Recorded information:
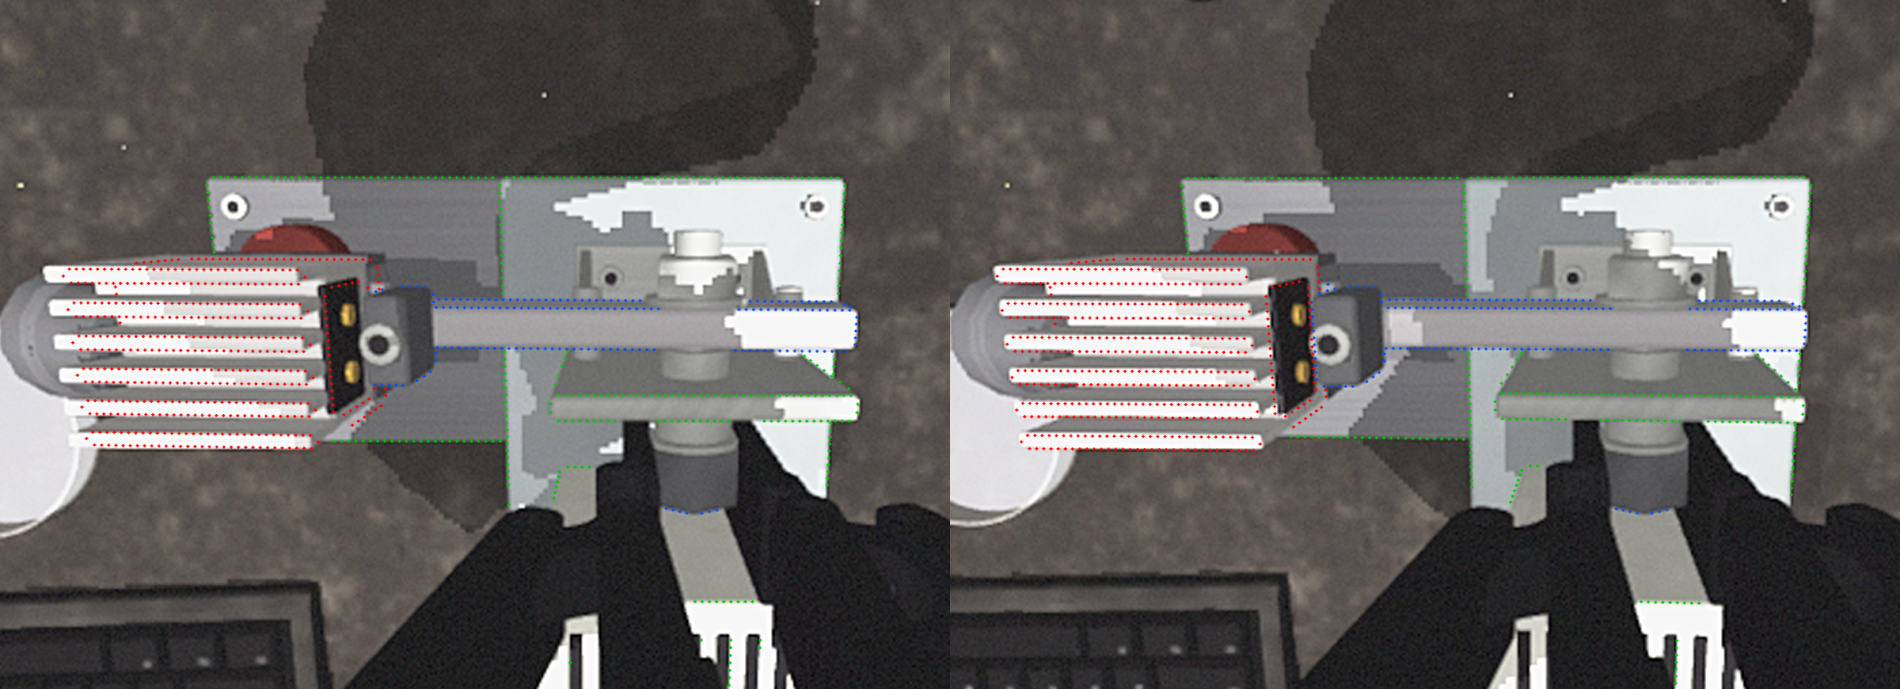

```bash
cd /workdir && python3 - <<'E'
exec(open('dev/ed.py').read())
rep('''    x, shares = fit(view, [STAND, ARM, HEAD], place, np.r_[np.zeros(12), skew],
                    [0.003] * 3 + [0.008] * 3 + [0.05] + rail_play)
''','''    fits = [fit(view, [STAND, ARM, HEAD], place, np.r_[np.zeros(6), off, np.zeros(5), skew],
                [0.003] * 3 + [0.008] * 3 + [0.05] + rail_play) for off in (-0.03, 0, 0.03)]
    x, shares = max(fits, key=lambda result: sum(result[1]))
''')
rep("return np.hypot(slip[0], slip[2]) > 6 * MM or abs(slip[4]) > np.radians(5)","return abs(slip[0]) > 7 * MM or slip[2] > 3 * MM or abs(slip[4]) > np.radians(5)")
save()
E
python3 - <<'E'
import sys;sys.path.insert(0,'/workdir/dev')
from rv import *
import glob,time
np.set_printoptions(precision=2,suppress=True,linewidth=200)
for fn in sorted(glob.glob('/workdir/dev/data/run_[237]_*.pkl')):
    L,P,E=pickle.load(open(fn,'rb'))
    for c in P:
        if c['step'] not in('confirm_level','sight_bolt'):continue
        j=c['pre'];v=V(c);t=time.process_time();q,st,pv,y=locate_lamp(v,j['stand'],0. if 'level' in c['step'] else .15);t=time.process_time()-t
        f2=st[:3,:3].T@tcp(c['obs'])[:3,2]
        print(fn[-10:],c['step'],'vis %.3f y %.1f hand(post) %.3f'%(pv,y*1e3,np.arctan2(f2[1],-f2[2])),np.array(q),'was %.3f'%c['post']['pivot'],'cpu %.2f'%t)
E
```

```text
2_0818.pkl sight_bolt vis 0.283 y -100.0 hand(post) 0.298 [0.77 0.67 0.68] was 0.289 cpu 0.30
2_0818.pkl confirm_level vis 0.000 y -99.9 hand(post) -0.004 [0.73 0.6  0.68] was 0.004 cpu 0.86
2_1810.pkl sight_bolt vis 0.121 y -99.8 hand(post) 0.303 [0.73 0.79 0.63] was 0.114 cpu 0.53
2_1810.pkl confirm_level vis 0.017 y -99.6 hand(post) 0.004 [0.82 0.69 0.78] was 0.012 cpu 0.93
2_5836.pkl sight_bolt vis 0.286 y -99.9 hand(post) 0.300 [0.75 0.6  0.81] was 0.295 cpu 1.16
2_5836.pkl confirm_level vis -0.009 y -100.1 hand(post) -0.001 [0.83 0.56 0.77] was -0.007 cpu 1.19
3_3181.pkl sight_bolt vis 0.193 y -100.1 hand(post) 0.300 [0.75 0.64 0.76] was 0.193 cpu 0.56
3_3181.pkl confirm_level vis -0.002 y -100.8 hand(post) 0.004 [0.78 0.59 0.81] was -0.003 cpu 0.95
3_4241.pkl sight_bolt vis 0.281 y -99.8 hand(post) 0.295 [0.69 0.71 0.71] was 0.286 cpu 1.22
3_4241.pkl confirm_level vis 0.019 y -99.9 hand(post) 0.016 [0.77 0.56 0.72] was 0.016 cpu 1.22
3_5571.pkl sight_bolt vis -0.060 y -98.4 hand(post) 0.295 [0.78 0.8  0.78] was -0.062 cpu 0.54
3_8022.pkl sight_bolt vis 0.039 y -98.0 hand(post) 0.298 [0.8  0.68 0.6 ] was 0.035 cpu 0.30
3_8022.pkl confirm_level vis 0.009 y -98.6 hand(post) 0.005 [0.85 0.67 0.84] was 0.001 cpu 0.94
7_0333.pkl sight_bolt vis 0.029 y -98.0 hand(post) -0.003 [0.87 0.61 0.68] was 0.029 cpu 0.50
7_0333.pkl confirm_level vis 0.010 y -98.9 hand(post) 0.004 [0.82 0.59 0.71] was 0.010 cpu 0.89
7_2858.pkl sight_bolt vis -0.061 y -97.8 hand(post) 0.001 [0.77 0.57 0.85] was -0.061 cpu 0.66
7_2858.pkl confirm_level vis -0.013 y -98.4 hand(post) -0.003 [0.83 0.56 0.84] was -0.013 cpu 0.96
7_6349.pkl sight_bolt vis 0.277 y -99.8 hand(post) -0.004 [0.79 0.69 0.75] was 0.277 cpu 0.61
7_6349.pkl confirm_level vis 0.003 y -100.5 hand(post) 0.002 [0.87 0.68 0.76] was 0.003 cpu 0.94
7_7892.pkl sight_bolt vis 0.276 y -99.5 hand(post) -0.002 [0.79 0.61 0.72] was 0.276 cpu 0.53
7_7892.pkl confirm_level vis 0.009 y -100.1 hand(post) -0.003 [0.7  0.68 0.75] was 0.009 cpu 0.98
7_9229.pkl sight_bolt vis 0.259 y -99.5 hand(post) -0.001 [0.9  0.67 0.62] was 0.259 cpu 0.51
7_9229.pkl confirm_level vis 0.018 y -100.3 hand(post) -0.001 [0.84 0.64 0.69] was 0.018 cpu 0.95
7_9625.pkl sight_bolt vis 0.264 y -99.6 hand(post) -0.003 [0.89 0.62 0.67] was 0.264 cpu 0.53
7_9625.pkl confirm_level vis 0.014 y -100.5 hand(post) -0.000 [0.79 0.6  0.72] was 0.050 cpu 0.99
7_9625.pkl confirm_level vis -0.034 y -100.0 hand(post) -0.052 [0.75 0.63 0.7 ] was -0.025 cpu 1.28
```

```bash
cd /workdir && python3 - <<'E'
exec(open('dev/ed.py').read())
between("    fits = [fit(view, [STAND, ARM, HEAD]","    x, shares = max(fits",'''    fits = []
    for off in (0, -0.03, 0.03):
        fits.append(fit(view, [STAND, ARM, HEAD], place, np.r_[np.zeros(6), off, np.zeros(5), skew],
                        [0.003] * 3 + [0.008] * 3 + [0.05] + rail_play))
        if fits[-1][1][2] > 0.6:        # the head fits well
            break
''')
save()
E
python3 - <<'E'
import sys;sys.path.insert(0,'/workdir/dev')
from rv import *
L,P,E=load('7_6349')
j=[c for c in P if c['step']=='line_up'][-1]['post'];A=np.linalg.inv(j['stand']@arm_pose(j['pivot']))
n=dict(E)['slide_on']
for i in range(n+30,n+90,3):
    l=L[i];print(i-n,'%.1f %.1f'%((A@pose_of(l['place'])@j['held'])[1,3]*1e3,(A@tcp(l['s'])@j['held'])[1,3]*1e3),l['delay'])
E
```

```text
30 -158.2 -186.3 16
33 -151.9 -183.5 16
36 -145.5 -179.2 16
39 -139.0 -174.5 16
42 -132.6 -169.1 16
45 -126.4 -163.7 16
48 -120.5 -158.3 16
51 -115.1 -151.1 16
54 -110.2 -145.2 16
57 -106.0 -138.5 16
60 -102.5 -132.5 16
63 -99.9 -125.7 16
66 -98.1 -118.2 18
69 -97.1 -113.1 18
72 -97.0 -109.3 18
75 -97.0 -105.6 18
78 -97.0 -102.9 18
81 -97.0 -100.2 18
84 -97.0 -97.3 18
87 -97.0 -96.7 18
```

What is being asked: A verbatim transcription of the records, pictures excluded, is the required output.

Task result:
```bash
cd /workdir && python3 - <<'E'
exec(open('dev/ed.py').read())
rep('''    x, shares = fit(view, [STAND, ARM, HEAD], place, np.r_[np.zeros(12), skew],
                    [0.003] * 3 + [0.008] * 3 + [0.05] + rail_play)
''','''    fits = [fit(view, [STAND, ARM, HEAD], place, np.r_[np.zeros(6), off, np.zeros(5), skew],
                [0.003] * 3 + [0.008] * 3 + [0.05] + rail_play) for off in (-0.03, 0, 0.03)]
    x, shares = max(fits, key=lambda result: sum(result[1]))
''')
rep("return np.hypot(slip[0], slip[2]) > 6 * MM or abs(slip[4]) > np.radians(5)","return abs(slip[0]) > 7 * MM or slip[2] > 3 * MM or abs(slip[4]) > np.radians(5)")
save()
E
python3 - <<'E'
import sys;sys.path.insert(0,'/workdir/dev')
from rv import *
import glob,time
np.set_printoptions(precision=2,suppress=True,linewidth=200)
for fn in sorted(glob.glob('/workdir/dev/data/run_[237]_*.pkl')):
    L,P,E=pickle.load(open(fn,'rb'))
    for c in P:
        if c['step'] not in('confirm_level','sight_bolt'):continue
        j=c['pre'];v=V(c);t=time.process_time();q,st,pv,y=locate_lamp(v,j['stand'],0. if 'level' in c['step'] else .15);t=time.process_time()-t
        f2=st[:3,:3].T@tcp(c['obs'])[:3,2]
        print(fn[-10:],c['step'],'vis %.3f y %.1f hand(post) %.3f'%(pv,y*1e3,np.arctan2(f2[1],-f2[2])),np.array(q),'was %.3f'%c['post']['pivot'],'cpu %.2f'%t)
E
```

```text
2_0818.pkl sight_bolt vis 0.283 y -100.0 hand(post) 0.298 [0.77 0.67 0.68] was 0.289 cpu 0.30
2_0818.pkl confirm_level vis 0.000 y -99.9 hand(post) -0.004 [0.73 0.6  0.68] was 0.004 cpu 0.86
2_1810.pkl sight_bolt vis 0.121 y -99.8 hand(post) 0.303 [0.73 0.79 0.63] was 0.114 cpu 0.53
2_1810.pkl confirm_level vis 0.017 y -99.6 hand(post) 0.004 [0.82 0.69 0.78] was 0.012 cpu 0.93
2_5836.pkl sight_bolt vis 0.286 y -99.9 hand(post) 0.300 [0.75 0.6  0.81] was 0.295 cpu 1.16
2_5836.pkl confirm_level vis -0.009 y -100.1 hand(post) -0.001 [0.83 0.56 0.77] was -0.007 cpu 1.19
3_3181.pkl sight_bolt vis 0.193 y -100.1 hand(post) 0.300 [0.75 0.64 0.76] was 0.193 cpu 0.56
3_3181.pkl confirm_level vis -0.002 y -100.8 hand(post) 0.004 [0.78 0.59 0.81] was -0.003 cpu 0.95
3_4241.pkl sight_bolt vis 0.281 y -99.8 hand(post) 0.295 [0.69 0.71 0.71] was 0.286 cpu 1.22
3_4241.pkl confirm_level vis 0.019 y -99.9 hand(post) 0.016 [0.77 0.56 0.72] was 0.016 cpu 1.22
3_5571.pkl sight_bolt vis -0.060 y -98.4 hand(post) 0.295 [0.78 0.8  0.78] was -0.062 cpu 0.54
3_8022.pkl sight_bolt vis 0.039 y -98.0 hand(post) 0.298 [0.8  0.68 0.6 ] was 0.035 cpu 0.30
3_8022.pkl confirm_level vis 0.009 y -98.6 hand(post) 0.005 [0.85 0.67 0.84] was 0.001 cpu 0.94
7_0333.pkl sight_bolt vis 0.029 y -98.0 hand(post) -0.003 [0.87 0.61 0.68] was 0.029 cpu 0.50
7_0333.pkl confirm_level vis 0.010 y -98.9 hand(post) 0.004 [0.82 0.59 0.71] was 0.010 cpu 0.89
7_2858.pkl sight_bolt vis -0.061 y -97.8 hand(post) 0.001 [0.77 0.57 0.85] was -0.061 cpu 0.66
7_2858.pkl confirm_level vis -0.013 y -98.4 hand(post) -0.003 [0.83 0.56 0.84] was -0.013 cpu 0.96
7_6349.pkl sight_bolt vis 0.277 y -99.8 hand(post) -0.004 [0.79 0.69 0.75] was 0.277 cpu 0.61
7_6349.pkl confirm_level vis 0.003 y -100.5 hand(post) 0.002 [0.87 0.68 0.76] was 0.003 cpu 0.94
7_7892.pkl sight_bolt vis 0.276 y -99.5 hand(post) -0.002 [0.79 0.61 0.72] was 0.276 cpu 0.53
7_7892.pkl confirm_level vis 0.009 y -100.1 hand(post) -0.003 [0.7  0.68 0.75] was 0.009 cpu 0.98
7_9229.pkl sight_bolt vis 0.259 y -99.5 hand(post) -0.001 [0.9  0.67 0.62] was 0.259 cpu 0.51
7_9229.pkl confirm_level vis 0.018 y -100.3 hand(post) -0.001 [0.84 0.64 0.69] was 0.018 cpu 0.95
7_9625.pkl sight_bolt vis 0.264 y -99.6 hand(post) -0.003 [0.89 0.62 0.67] was 0.264 cpu 0.53
7_9625.pkl confirm_level vis 0.014 y -100.5 hand(post) -0.000 [0.79 0.6  0.72] was 0.050 cpu 0.99
7_9625.pkl confirm_level vis -0.034 y -100.0 hand(post) -0.052 [0.75 0.63 0.7 ] was -0.025 cpu 1.28
```

```bash
cd /workdir && python3 - <<'E'
exec(open('dev/ed.py').read())
between("    fits = [fit(view, [STAND, ARM, HEAD]","    x, shares = max(fits",'''    fits = []
    for off in (0, -0.03, 0.03):
        fits.append(fit(view, [STAND, ARM, HEAD], place, np.r_[np.zeros(6), off, np.zeros(5), skew],
                        [0.003] * 3 + [0.008] * 3 + [0.05] + rail_play))
        if fits[-1][1][2] > 0.6:        # the head fits well
            break
''')
save()
E
python3 - <<'E'
import sys;sys.path.insert(0,'/workdir/dev')
from rv import *
L,P,E=load('7_6349')
j=[c for c in P if c['step']=='line_up'][-1]['post'];A=np.linalg.inv(j['stand']@arm_pose(j['pivot']))
n=dict(E)['slide_on']
for i in range(n+30,n+90,3):
    l=L[i];print(i-n,'%.1f %.1f'%((A@pose_of(l['place'])@j['held'])[1,3]*1e3,(A@tcp(l['s'])@j['held'])[1,3]*1e3),l['delay'])
E
```

```text
30 -158.2 -186.3 16
33 -151.9 -183.5 16
36 -145.5 -179.2 16
39 -139.0 -174.5 16
42 -132.6 -169.1 16
45 -126.4 -163.7 16
48 -120.5 -158.3 16
51 -115.1 -151.1 16
54 -110.2 -145.2 16
57 -106.0 -138.5 16
60 -102.5 -132.5 16
63 -99.9 -125.7 16
66 -98.1 -118.2 18
69 -97.1 -113.1 18
72 -97.0 -109.3 18
75 -97.0 -105.6 18
78 -97.0 -102.9 18
81 -97.0 -100.2 18
84 -97.0 -97.3 18
87 -97.0 -96.7 18
```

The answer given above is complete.